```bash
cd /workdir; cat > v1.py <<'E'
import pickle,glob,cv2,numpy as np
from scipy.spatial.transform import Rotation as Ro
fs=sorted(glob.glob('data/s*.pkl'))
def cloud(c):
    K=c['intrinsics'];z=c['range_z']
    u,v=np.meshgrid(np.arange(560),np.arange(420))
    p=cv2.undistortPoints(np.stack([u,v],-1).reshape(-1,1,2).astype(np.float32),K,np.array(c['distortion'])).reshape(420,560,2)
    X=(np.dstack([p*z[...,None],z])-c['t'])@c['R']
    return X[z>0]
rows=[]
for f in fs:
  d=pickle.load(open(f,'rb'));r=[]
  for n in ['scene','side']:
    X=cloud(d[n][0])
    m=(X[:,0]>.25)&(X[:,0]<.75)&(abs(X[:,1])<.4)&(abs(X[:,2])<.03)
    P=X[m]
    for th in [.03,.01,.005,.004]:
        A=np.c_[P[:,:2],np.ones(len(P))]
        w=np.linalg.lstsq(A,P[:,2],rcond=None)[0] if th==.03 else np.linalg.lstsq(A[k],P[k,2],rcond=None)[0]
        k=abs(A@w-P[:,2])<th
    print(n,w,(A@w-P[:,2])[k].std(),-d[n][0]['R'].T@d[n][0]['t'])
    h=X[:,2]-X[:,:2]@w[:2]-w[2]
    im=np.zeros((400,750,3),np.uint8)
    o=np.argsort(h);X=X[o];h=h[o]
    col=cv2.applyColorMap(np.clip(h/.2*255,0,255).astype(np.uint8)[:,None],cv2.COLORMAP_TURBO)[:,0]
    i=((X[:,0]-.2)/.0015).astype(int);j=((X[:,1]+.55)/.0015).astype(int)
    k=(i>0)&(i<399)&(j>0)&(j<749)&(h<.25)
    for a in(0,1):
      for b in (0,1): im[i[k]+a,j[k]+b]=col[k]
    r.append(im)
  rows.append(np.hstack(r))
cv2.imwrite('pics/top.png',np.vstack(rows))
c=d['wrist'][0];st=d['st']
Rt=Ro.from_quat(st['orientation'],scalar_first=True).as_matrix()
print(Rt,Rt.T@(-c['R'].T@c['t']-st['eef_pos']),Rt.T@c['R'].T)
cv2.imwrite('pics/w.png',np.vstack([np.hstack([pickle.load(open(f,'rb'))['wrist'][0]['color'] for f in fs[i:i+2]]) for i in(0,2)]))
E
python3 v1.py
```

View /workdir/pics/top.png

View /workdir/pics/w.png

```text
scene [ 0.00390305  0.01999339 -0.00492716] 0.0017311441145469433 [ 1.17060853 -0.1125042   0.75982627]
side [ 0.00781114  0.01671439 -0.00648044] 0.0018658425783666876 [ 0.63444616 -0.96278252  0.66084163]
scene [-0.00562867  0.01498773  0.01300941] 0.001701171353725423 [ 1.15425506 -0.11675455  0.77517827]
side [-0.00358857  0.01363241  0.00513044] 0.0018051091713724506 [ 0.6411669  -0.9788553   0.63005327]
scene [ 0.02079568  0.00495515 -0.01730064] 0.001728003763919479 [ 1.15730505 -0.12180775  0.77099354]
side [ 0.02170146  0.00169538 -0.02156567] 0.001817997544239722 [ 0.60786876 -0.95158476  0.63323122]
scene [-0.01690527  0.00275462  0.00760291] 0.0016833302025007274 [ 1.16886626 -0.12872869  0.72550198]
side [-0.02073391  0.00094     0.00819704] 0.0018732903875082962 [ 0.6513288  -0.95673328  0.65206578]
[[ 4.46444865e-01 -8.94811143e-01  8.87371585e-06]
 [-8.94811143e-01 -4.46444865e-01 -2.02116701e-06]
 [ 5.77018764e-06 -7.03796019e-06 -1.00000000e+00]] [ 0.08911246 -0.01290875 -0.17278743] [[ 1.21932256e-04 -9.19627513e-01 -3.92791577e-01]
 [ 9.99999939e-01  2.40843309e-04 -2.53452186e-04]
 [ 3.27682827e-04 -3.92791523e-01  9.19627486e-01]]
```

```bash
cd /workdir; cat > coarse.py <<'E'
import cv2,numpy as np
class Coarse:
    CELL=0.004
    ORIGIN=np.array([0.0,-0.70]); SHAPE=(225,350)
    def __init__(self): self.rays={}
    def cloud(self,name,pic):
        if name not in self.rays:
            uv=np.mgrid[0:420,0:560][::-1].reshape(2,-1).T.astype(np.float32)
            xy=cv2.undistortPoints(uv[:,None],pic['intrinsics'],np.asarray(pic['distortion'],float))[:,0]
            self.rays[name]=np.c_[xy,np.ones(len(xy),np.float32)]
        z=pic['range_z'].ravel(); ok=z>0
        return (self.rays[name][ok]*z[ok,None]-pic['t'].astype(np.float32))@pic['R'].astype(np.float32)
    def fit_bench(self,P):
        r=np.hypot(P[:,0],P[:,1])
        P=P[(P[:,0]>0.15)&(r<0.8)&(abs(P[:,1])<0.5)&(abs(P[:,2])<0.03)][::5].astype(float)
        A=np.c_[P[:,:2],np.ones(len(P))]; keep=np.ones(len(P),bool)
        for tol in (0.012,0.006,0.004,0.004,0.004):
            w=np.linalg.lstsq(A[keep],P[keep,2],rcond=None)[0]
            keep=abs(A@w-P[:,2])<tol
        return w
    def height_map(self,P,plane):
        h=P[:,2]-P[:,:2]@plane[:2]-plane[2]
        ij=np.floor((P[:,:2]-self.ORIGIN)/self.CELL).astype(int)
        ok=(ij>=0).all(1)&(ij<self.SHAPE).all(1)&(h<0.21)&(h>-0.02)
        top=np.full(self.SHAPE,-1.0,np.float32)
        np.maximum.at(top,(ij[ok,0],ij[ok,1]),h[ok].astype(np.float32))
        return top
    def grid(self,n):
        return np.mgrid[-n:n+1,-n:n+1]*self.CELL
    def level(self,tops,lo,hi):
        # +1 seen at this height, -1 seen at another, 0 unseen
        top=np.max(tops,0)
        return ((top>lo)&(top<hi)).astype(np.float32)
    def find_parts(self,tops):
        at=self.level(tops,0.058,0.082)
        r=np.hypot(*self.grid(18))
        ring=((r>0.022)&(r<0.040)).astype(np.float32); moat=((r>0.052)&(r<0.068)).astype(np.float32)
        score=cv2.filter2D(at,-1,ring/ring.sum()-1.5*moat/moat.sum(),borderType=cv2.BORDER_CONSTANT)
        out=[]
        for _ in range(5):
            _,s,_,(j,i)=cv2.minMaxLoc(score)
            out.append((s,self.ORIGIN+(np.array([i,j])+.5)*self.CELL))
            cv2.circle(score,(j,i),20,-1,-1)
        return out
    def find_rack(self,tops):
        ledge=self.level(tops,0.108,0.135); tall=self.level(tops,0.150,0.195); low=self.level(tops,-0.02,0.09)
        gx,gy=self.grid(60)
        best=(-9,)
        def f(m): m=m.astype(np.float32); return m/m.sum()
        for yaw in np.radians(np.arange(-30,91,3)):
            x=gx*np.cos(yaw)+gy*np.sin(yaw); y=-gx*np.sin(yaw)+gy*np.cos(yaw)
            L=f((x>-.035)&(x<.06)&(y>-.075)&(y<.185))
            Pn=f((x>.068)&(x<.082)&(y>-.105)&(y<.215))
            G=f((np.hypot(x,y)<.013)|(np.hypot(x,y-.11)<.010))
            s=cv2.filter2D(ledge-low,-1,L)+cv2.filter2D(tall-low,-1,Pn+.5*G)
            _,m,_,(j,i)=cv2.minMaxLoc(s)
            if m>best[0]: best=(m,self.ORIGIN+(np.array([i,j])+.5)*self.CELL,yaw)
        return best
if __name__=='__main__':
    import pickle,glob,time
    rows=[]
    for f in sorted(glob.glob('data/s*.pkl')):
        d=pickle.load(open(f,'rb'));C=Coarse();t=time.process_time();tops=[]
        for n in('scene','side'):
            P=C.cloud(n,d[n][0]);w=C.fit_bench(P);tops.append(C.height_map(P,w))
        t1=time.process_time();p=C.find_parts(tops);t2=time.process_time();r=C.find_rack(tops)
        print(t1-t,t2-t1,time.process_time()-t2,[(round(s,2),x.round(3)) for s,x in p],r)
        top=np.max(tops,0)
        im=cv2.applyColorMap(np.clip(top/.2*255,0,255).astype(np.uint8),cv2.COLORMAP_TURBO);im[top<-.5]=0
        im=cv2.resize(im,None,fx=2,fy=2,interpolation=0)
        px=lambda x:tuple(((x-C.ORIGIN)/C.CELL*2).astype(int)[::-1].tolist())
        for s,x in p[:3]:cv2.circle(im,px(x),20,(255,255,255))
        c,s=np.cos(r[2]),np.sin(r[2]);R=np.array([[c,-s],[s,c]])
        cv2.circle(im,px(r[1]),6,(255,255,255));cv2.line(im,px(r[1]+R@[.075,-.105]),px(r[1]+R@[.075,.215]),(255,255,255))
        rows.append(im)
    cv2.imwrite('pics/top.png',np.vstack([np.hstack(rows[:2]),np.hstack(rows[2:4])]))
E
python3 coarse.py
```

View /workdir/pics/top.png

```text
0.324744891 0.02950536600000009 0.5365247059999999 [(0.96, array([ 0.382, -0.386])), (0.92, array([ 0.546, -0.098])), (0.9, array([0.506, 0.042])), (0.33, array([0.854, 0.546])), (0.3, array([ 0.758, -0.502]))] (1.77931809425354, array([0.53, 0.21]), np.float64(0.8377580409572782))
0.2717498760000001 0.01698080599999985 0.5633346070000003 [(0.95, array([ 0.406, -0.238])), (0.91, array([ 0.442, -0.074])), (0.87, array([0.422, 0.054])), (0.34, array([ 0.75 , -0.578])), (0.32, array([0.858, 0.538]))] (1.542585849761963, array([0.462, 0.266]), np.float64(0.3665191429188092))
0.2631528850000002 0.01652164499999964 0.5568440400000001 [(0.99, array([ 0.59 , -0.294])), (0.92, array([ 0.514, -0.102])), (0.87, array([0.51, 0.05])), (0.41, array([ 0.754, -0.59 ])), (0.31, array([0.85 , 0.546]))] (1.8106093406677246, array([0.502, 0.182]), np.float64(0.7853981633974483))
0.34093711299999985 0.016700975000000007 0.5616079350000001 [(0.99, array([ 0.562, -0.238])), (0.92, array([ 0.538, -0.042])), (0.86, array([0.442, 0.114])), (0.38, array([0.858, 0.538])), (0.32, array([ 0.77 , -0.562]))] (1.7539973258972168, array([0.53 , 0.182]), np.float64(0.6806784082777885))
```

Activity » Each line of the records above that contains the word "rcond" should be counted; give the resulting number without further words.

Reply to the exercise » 2